One Block Off Bourbon
The finger-snapping man guiding people into the nightclub with slicked-back hair and winning ways sits on the toilet head down drunk old tuxedo on a nail as the street follows him up the stairs up the stairs into his room and down the stairs down the stairs into the street while down the hall in a room five feet wide and twelve feet long with one wall green and one wall purple, yellow door and window black, I lie in bed admiring the baby roaches that climb my walls and wonder about myself for liking them as the lights and the noise and the knowing all fade.
A Difference
Working in the 5 a.m. New Orleans shipyard, scraping the inner-hulls of monstrous river-gone grain haulers after the other midnight- ending job— orange rust showering below and beyond and upon us we pause to watch from fifty-foot ladders the Korean crew execute their militaristic assault upon their own spotless deck. So tiny! So fast! And strangely vicious. Yes, then. We return to our union-slow chiseling of rust, sweeping of water and hot private dreams of being fired and finally sleeping the sleep of the damned and the free.
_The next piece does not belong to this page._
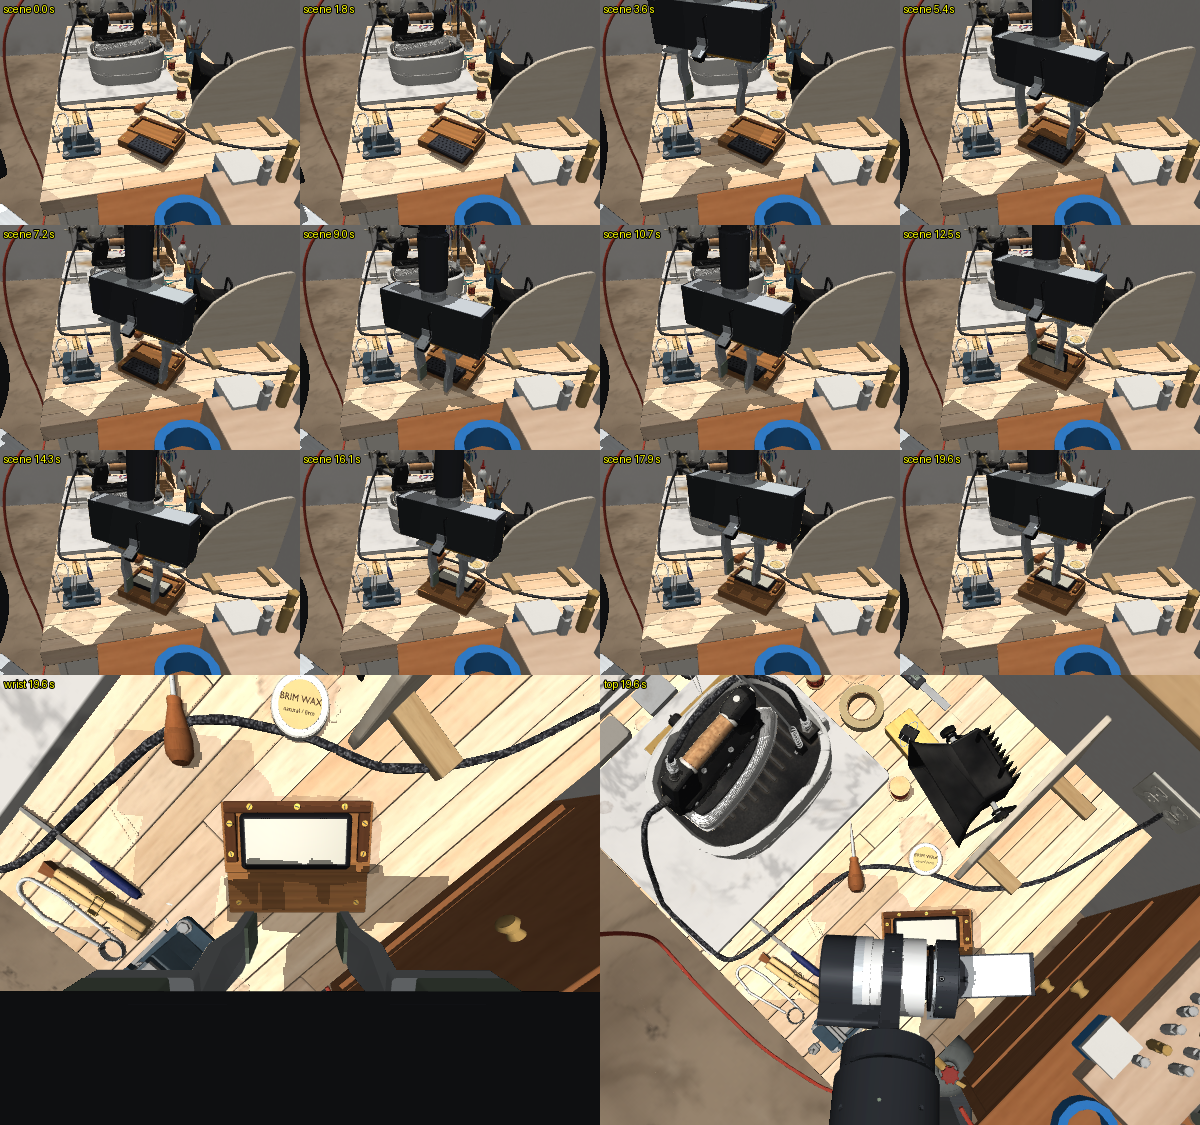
After a rather extended and varied second childhood in New Orleans (street musician, psych-tech, riverboat something-or-other, door-to-door poetry peddler, etc.), Matt Dennison finished his undergraduate degree at Mississippi State University where he won the National Sigma Tau Delta essay competition (judged by X.J. Kennedy). His work has appeared in Rattle, Natural Bridge, The Spoon River Poetry Review, and Cider Press Review, among others. He currently lives in a 108-year-old house with “lots of potential.”